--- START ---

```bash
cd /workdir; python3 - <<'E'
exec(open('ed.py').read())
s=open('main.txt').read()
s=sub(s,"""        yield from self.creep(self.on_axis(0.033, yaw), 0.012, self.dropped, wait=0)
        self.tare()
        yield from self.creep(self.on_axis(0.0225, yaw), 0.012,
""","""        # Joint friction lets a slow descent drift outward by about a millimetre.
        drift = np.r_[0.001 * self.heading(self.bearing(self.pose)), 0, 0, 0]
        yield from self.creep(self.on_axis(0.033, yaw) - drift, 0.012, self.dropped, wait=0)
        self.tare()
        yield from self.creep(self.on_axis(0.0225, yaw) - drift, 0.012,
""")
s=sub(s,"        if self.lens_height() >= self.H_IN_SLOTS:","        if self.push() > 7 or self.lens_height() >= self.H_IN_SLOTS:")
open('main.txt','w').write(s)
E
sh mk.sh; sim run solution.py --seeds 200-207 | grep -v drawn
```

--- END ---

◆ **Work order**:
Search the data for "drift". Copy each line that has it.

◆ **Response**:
""","""        # Joint friction lets a slow descent drift outward by about a millimetre.
        drift = np.r_[0.001 * self.heading(self.bearing(self.pose)), 0, 0, 0]
        yield from self.creep(self.on_axis(0.033, yaw) - drift, 0.012, self.dropped, wait=0)
        yield from self.creep(self.on_axis(0.0225, yaw) - drift, 0.012,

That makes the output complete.